WINTERPORT (BDN, KTVO) — If cats have nine lives, a kitten definitely used one of his earlier this month in Winterport when he was saved after reportedly being thrown at a school bus from a moving car.
The kitten, dubbed “Hiccup” by the staff at Ridge Runner Veterinary Services in Winterport, was lobbed out of the car somewhere along Monroe Road on the morning of Wednesday, Oct. 3, according to Jen Marlow, a veterinary assistant at the clinic. The children riding on the bus were the ones who noticed the little black and white cat that came out the window of the car.
“The [bus driver] stopped because the kids on the bus were all screaming,” she said. “Thankfully, she stopped in time and picked up the kitten.”
Neither Marlow nor Regional School Unit 22 officials were immediately able to identify the bus driver, although a school employee said that she likely works for John T. Cyr & Sons, the bus company that contracts with the school district. Efforts to speak with the driver or an official from the bus company were not immediately successful. As for the driver of the car, Marlow said she didn’t believe that anyone was able to get a description of the car or a license plate number. Chief Deputy Jason Trundy confirmed Tuesday afternoon that no one had reported the incident to the Waldo County Sheriff’s Office.

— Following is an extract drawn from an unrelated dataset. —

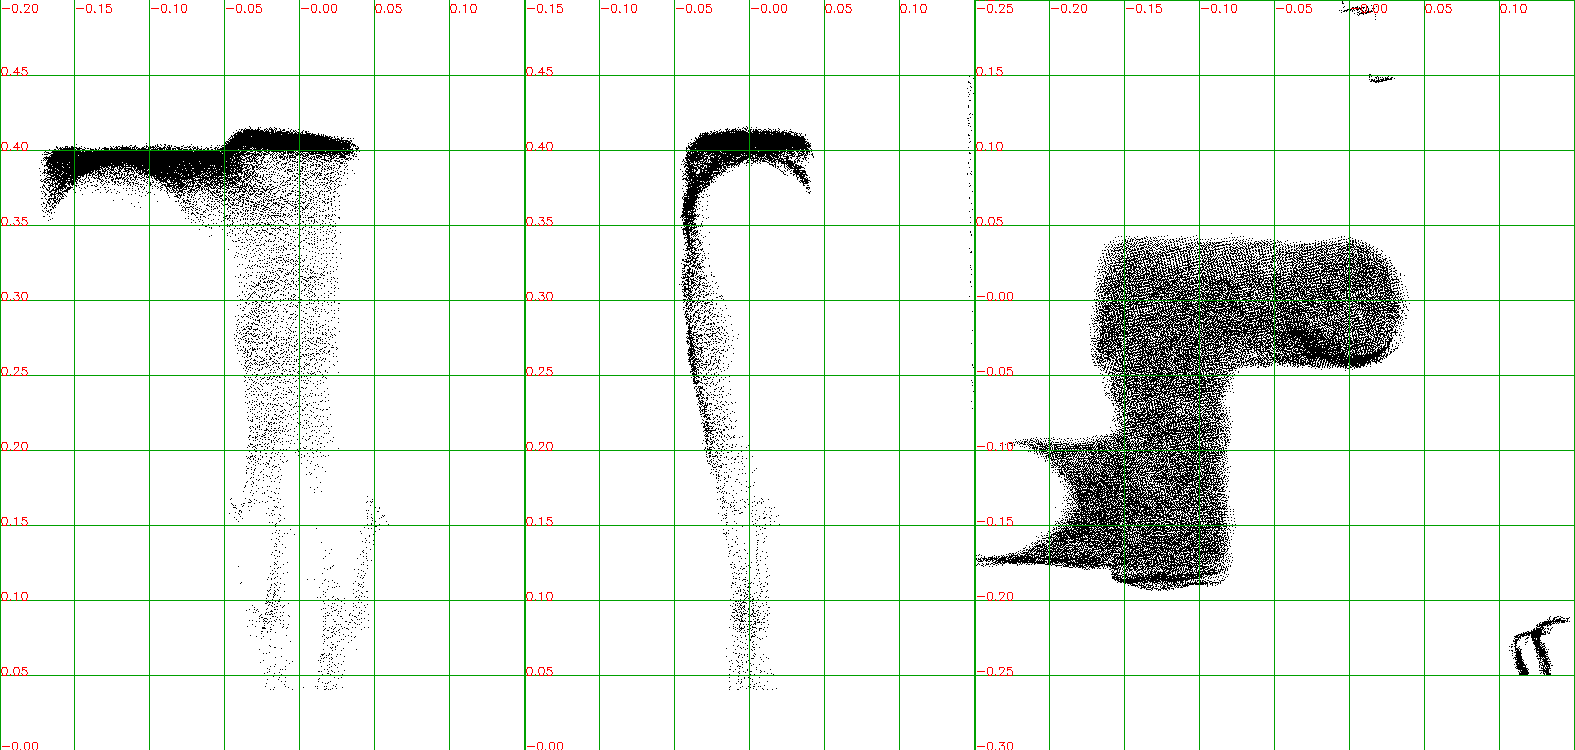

According to Marlow, the bus driver brought the kitten to the bus depot, and then a coworker brought it to the Rachel and Shannan Grooming Salon on Main Street in Winterport, a business whose owners often help to rescue cats. After that, Hiccup made his way to the veterinary clinic, where it was immediately apparent he was in bad shape.
“He was pretty emaciated,” Marlow said, adding that Hiccup had road rash on his chin and nose, too. “Poor buddy. He was covered in fleas and full of worms.”
An X-ray showed that the kitten, estimated to be roughly 9 weeks old, had another problem — a badly broken leg.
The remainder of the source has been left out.